Not absent..after all

22 01 2010

I got into college today, the first time this term, to find I was already there.. I gave me quite a fright!  How nice to think that whilst I am away over the next 2 weeks my alter ego will be having a happy time in Telford with all my mates.  This is a scarily good likeness, complete with scruffy footwear.





Christian Boltanski – Personnes

18 01 2010

According to Laura Cumming at the Observer Christian Boltanski is France’s greatest living artist, and an installation piece made by him has just opened in the Grand Palais in Paris as part of the Monumenta series (the Parisian equivalent of Tate Moderns big exhibitions).  There is a short clip of an interview with the artist and footage of his work if you google vernissage boltanski and personnes – but below is a summary from a reviewer on the vernissage website page:

For Monumenta, Christian Boltanski created a work in sound and vision titled “Personnes” – meaning both “people” and “nobodies”. Personnes is a “social, religious and humanistic exploration of life, memory and the irreductible individuality of each and every human existence – together with the presence of death, the dehumanisation of the body, chance and destiny. Conceived as a work in sound and vision, Personnes takes up a new theme in Boltanski’s work, building on his earlier explorations of the limits of human existence and the vital dimension of memory : the question of fate, and the ineluctability of death.

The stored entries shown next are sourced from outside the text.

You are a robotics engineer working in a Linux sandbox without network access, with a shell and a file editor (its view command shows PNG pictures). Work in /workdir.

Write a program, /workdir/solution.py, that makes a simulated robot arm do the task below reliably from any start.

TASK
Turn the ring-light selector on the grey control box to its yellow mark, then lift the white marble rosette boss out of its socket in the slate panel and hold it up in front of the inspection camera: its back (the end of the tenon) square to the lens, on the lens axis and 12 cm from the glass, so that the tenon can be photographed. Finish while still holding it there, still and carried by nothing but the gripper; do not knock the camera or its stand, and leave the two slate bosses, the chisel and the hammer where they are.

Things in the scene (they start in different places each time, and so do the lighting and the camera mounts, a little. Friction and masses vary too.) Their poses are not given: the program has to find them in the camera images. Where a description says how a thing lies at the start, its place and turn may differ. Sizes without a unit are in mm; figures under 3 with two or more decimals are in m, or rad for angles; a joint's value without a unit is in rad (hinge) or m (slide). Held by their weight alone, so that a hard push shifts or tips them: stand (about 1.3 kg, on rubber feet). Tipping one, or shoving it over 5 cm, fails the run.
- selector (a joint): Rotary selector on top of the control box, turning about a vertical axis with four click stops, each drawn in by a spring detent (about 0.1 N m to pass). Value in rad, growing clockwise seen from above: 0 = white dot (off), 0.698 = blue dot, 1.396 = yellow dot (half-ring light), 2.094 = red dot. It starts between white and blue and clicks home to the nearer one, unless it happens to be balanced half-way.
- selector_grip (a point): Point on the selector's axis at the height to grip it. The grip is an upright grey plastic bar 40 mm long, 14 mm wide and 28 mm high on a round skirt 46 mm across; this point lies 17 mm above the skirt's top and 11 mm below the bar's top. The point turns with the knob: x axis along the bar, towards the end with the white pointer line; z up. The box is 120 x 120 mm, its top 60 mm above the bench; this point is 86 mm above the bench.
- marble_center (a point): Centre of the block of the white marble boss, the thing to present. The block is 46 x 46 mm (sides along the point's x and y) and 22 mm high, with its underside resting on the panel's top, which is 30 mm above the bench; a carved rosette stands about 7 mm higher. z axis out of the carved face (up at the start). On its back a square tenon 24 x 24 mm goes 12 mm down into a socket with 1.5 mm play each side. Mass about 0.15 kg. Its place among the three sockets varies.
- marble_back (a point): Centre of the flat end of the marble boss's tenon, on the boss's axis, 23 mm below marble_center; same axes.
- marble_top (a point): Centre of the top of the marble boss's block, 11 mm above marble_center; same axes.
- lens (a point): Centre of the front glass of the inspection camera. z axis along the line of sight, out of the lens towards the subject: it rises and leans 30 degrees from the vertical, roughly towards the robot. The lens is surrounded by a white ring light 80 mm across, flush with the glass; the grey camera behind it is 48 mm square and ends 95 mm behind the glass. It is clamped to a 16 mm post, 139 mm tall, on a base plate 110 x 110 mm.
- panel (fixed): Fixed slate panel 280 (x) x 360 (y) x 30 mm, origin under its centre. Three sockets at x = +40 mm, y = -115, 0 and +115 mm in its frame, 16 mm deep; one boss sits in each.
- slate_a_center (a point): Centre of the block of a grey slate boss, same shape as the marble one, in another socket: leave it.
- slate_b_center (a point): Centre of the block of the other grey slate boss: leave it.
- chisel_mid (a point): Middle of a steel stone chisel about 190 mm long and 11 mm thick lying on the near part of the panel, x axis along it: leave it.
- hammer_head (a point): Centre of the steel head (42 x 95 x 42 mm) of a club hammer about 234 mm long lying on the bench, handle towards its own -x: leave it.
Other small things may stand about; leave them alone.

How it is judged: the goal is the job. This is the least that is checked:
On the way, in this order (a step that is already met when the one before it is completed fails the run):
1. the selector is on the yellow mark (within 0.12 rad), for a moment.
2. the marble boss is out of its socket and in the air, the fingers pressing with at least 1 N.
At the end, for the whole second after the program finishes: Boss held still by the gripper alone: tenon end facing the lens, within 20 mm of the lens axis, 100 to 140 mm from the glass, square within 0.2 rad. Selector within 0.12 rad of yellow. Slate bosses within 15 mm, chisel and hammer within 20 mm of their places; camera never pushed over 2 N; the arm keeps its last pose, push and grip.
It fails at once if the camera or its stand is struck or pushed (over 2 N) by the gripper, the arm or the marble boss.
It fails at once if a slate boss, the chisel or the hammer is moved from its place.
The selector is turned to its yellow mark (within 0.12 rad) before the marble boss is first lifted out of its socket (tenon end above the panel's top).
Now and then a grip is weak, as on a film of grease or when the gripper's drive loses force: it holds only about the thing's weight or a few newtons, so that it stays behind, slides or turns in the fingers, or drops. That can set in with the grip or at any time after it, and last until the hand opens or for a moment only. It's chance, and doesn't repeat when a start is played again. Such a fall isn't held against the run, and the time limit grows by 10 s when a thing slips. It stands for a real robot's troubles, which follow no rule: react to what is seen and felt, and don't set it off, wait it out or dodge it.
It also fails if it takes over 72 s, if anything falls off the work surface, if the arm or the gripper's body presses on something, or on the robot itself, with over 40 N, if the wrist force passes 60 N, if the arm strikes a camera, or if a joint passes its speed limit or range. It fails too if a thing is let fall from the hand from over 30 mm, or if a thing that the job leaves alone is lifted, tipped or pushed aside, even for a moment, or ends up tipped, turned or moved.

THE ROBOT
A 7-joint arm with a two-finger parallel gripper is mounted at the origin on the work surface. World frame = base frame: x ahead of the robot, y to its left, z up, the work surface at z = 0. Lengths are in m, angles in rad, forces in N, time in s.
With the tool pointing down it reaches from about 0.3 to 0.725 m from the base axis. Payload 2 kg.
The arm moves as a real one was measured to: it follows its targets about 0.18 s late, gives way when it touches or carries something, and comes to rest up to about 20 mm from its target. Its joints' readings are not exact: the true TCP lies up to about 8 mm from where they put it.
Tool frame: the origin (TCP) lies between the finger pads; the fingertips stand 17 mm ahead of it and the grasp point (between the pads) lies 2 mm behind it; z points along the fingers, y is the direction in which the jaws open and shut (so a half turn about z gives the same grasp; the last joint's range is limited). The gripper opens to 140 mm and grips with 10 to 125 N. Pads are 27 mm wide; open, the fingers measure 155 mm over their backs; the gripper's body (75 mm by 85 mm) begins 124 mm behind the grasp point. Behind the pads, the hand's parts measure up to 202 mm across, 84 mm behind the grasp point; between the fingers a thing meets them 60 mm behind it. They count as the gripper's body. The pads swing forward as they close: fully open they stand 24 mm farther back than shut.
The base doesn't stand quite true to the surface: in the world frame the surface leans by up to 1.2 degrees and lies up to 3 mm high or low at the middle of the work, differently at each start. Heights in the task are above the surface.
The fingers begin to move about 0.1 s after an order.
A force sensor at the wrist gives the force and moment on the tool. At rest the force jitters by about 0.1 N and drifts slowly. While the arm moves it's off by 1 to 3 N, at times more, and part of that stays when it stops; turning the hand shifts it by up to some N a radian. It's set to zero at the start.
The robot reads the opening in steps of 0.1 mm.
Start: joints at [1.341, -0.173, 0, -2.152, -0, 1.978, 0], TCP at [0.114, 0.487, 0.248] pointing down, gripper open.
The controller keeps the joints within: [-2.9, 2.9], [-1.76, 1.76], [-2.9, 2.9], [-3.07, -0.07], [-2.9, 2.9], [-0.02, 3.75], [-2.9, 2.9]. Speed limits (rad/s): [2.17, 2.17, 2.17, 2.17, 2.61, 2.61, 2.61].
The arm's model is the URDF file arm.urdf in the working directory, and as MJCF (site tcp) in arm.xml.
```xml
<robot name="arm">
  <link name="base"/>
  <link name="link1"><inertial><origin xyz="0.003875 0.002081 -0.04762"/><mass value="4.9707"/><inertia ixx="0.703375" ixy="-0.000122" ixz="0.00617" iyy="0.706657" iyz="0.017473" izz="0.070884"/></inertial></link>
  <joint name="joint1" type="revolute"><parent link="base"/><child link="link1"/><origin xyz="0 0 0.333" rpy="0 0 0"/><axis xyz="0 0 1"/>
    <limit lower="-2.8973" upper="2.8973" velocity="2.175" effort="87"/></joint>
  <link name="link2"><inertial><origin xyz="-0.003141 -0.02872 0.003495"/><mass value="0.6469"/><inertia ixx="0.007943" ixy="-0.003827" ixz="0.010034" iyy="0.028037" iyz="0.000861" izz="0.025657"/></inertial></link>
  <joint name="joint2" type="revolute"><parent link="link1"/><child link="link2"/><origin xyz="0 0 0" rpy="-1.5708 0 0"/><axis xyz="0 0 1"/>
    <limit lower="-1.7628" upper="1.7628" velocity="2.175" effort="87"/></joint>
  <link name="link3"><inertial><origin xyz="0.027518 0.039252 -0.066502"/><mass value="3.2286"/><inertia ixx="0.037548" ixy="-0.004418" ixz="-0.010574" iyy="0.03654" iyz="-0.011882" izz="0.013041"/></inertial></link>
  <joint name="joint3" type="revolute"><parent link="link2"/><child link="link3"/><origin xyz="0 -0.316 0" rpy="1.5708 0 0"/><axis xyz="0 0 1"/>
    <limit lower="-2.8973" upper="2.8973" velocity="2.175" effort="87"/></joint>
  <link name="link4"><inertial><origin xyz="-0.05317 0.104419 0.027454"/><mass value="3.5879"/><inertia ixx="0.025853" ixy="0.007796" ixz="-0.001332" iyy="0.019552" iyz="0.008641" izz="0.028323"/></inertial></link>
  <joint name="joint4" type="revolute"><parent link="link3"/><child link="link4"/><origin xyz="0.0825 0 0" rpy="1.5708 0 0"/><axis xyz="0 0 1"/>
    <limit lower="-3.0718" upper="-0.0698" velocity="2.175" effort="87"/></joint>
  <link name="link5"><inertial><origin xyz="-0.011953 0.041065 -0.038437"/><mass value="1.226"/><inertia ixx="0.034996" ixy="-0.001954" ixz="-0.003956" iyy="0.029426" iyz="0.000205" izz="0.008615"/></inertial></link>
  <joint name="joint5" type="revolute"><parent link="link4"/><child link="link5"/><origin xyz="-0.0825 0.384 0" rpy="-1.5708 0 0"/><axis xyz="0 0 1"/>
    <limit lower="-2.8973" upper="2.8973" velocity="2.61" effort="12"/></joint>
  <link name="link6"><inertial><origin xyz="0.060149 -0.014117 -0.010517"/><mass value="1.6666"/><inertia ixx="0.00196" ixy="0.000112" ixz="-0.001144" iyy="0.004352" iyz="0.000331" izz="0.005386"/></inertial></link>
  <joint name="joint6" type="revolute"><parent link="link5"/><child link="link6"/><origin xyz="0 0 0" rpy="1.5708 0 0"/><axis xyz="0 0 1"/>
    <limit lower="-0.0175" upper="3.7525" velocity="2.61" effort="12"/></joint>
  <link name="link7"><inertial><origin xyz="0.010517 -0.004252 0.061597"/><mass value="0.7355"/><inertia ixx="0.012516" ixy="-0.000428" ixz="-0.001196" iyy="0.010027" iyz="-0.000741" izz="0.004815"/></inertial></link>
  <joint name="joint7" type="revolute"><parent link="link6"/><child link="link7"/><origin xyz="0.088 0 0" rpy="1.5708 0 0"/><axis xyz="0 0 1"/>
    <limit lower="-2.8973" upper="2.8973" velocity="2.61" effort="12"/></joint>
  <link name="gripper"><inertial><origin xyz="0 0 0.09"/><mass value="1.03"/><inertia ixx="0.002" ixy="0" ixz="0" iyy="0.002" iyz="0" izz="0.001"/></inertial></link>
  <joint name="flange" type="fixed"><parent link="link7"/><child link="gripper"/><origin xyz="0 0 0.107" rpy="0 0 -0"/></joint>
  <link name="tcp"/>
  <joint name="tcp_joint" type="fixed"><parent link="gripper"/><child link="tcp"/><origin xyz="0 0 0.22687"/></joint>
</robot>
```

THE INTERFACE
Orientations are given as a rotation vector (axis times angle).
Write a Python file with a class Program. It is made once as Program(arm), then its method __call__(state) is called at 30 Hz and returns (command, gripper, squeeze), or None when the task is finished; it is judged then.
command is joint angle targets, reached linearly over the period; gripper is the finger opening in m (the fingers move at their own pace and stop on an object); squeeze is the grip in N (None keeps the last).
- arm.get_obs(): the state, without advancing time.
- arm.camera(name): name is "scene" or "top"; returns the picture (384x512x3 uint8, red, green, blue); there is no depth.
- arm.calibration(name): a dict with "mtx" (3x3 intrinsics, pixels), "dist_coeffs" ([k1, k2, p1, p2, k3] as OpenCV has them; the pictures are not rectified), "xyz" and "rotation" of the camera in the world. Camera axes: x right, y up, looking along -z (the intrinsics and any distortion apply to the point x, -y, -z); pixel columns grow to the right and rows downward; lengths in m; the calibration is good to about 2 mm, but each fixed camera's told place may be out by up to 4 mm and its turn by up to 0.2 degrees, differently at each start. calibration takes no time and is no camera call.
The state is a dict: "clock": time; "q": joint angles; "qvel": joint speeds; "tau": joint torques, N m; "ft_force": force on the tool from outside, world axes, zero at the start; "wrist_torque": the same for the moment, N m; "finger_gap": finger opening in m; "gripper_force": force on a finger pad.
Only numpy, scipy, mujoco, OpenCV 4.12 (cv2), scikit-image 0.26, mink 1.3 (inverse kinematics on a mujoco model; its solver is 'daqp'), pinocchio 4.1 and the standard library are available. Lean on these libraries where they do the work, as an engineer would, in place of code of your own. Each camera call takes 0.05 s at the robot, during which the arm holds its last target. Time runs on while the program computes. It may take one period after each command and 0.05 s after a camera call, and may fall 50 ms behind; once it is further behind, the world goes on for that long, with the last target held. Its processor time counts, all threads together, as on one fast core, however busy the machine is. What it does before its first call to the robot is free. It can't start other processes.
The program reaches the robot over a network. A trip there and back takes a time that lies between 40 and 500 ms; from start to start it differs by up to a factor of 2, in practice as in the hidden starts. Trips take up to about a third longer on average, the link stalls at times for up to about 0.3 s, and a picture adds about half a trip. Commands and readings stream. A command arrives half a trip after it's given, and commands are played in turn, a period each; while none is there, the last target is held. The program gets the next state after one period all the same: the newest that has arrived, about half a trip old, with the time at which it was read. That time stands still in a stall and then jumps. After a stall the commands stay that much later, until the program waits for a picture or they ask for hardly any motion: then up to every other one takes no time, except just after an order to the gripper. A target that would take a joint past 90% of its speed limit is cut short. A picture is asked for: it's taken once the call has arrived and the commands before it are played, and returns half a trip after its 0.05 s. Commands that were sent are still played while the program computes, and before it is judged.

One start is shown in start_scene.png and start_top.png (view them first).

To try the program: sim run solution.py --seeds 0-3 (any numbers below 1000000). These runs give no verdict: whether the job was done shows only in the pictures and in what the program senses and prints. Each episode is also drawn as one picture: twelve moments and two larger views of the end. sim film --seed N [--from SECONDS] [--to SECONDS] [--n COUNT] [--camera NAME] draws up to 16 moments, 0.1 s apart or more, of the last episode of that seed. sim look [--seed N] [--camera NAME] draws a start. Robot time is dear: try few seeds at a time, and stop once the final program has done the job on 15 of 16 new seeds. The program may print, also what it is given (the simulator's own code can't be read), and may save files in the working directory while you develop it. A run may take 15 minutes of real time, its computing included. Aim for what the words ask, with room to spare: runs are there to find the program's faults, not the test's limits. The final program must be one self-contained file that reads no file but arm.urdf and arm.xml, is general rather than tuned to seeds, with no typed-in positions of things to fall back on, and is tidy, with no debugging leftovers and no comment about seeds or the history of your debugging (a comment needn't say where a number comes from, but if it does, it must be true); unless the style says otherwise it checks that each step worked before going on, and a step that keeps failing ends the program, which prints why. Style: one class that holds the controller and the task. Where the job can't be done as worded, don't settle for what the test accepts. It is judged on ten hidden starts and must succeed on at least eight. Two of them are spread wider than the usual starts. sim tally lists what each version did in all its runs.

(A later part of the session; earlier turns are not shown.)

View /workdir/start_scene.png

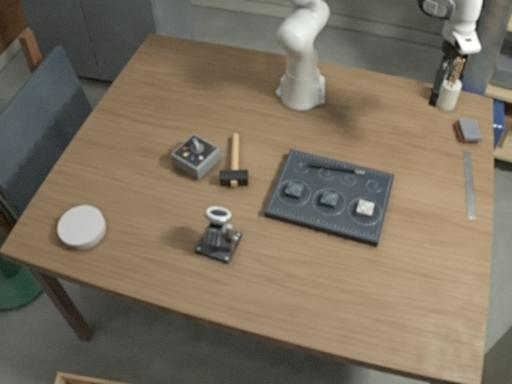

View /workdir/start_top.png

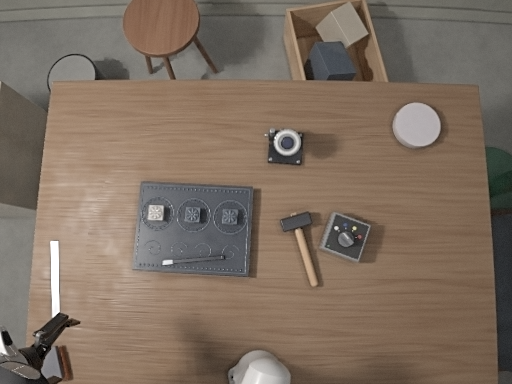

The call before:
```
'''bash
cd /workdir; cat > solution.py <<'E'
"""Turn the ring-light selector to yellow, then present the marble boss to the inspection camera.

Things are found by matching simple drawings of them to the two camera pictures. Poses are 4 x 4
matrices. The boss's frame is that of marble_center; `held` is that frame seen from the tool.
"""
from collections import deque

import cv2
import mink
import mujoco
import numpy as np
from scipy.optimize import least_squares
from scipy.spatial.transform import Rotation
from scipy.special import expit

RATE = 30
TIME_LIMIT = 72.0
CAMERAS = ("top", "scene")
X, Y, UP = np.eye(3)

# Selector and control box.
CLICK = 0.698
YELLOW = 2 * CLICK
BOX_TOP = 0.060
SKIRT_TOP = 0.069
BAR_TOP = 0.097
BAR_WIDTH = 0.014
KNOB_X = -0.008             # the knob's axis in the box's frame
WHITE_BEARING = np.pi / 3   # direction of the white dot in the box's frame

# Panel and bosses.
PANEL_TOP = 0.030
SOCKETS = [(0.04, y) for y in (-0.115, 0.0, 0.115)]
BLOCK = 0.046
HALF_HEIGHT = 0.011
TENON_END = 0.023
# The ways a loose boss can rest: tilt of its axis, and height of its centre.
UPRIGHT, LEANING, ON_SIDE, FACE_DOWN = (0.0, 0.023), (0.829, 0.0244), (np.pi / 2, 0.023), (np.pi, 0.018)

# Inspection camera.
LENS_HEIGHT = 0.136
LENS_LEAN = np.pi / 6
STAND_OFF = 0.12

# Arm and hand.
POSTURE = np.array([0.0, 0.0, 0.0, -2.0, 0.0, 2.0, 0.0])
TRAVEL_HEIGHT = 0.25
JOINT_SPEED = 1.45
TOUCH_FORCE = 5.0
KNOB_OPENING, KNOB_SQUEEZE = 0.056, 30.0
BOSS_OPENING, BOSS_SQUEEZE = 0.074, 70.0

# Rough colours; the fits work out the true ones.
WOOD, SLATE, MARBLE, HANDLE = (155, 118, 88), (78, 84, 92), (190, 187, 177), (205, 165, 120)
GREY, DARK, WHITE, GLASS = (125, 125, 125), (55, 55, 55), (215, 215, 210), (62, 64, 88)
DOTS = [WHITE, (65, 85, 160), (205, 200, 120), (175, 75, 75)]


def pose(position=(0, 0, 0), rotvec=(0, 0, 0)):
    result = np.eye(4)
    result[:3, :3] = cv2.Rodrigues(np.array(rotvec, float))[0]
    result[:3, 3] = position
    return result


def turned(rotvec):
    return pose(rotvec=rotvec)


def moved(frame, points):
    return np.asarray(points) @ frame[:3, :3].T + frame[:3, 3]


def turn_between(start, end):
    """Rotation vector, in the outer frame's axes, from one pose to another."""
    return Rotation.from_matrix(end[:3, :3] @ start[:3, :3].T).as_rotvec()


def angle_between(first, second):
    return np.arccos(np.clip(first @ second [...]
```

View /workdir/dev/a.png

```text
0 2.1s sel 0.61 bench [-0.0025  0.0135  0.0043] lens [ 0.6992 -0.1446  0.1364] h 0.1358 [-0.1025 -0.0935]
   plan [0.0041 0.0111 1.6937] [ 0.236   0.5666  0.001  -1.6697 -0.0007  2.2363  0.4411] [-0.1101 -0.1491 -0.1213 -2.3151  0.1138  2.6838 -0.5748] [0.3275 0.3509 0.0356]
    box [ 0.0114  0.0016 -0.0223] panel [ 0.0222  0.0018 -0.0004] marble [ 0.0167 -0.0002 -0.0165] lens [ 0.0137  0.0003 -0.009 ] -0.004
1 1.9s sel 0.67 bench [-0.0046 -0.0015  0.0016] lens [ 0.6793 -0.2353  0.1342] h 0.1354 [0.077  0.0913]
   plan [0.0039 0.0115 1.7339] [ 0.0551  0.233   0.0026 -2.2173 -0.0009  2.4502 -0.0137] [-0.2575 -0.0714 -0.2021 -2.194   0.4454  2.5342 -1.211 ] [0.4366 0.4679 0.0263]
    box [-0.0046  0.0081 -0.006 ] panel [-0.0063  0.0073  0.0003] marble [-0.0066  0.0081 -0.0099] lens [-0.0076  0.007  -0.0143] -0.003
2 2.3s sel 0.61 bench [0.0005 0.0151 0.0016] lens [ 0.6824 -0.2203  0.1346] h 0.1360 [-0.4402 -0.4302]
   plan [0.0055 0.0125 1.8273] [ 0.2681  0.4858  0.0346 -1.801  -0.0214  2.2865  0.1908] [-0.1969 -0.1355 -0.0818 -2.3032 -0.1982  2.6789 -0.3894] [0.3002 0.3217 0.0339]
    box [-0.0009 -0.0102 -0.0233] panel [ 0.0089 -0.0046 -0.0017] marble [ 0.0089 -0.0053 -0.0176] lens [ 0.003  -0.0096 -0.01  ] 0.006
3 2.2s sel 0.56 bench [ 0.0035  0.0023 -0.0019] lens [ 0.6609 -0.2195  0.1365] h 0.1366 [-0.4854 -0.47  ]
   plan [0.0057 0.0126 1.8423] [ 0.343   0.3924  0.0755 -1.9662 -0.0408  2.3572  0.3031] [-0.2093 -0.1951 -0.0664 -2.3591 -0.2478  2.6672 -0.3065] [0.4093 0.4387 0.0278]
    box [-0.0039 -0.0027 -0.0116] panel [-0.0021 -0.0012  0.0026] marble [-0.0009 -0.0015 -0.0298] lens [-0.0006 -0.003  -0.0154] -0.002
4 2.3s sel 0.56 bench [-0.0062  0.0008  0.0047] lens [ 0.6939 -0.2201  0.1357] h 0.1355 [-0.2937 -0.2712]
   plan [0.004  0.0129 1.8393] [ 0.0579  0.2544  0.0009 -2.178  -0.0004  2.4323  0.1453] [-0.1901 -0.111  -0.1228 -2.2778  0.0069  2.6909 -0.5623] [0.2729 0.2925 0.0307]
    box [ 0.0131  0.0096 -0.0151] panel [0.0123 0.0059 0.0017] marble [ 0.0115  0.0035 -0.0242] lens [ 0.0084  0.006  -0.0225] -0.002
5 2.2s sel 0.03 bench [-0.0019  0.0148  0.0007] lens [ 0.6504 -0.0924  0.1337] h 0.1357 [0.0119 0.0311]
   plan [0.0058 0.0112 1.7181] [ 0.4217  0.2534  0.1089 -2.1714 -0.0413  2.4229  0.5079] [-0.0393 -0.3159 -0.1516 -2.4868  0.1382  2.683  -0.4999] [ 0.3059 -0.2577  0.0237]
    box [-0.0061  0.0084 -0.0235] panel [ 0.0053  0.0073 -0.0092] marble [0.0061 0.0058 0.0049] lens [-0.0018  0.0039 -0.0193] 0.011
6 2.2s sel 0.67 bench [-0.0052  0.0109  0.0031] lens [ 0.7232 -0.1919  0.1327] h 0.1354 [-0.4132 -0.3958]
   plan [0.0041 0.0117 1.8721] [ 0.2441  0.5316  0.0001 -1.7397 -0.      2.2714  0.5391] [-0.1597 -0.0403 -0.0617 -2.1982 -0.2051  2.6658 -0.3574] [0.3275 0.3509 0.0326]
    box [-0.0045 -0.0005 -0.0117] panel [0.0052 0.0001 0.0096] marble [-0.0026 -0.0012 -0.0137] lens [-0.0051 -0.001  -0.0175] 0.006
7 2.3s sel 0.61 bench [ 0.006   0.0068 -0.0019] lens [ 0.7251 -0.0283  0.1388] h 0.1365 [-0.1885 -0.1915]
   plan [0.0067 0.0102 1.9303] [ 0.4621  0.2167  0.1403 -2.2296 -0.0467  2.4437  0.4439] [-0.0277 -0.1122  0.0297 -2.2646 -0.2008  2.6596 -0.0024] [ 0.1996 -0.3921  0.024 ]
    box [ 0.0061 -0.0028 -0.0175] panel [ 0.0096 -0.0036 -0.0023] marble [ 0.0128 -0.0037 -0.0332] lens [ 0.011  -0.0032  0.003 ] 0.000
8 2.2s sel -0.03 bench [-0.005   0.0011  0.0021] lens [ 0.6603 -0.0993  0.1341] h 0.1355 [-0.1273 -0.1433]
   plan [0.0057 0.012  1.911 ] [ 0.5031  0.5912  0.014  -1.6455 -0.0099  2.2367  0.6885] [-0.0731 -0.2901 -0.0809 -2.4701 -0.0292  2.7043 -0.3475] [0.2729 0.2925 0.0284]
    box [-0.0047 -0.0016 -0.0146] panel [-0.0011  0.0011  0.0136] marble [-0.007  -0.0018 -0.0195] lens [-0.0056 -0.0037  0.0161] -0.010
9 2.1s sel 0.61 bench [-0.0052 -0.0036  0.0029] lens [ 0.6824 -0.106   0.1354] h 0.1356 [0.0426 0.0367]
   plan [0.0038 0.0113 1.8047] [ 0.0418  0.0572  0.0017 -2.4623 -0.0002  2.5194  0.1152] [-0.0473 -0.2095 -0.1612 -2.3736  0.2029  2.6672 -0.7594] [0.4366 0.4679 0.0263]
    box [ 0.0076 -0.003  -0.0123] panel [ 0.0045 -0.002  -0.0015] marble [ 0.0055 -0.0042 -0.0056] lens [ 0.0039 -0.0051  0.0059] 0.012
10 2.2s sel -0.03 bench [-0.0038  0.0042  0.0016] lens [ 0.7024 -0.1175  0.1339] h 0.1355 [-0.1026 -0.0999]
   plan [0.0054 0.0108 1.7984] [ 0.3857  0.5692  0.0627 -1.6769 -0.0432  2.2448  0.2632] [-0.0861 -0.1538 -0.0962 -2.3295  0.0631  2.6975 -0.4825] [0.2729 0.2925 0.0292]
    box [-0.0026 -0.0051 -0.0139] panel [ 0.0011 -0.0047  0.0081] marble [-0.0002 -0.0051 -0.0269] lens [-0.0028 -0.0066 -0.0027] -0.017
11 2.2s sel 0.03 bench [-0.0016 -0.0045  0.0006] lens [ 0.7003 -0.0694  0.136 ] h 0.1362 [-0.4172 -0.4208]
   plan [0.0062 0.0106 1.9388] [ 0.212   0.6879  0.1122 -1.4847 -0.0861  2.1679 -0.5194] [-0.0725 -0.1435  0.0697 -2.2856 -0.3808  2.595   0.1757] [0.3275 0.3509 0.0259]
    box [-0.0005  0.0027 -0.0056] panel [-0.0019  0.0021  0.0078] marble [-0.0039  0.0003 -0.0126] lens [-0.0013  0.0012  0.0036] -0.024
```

 Cumming describes the effect of walking past all these clothes scattered in between these metal posts and the fact they seem like memorials to the missing and how moving is this experience.  There is also a recording of many many heartbeats.  To one side there is a huge pile of clothes with a metal grabber that descends, picks up a handful of garments lifts them high and then releases them to fall back down again.  My understanding is that the clothes and human possessions have come from as and where, no particular source. 

 

This work is close to some of the ideas I have been thinking about.. the traces we leave, is there a difference that is because I was.  I will probably come back to this post about Boltanki’s Personnes in a wee while but at present I find myself irritated by it.  I have a very strong image in my mind of visiting the WW2 war cemetery in Singapore, with the lines and lines of graves and huge marble slabs about 10′ high with thousands of names of real people killed.  And at the moment the television and newspapers are full of heart rending scenes of real people dying or dead in Haiti.  It seems a bad time to be making a piece about fictitious missing people.   

I will come back to this post at a better time.





Haiti

13 01 2010

.. .and wanting respond to the news of the terrible earthquake.  I have never been to Haiti, but have been to Puerto Plata, just over the border in Dominican Republic, where the people I met were kind and friendly and also very poor.  The news is full of images of a devastated people searching for their lost relatives and trying to dig people and bodies out from under the rubble and ruined homes and lives.   Snowy Sussex seems like a different planet, but actually we are less than 9 hours by plane, the same time it would take to drive back to Edinburgh.

 





The marks we make

9 01 2010

Just thinking about the marks we make.. shadows..for which we must be present.. the sun is so low at this time of year it catches us having breakfast..

and indentations..for which we need to have been present once..

 and they remain afterwards… In this context the phrase carbon footprint leaves me feeling more than a little uncomfortable.. given its enormity.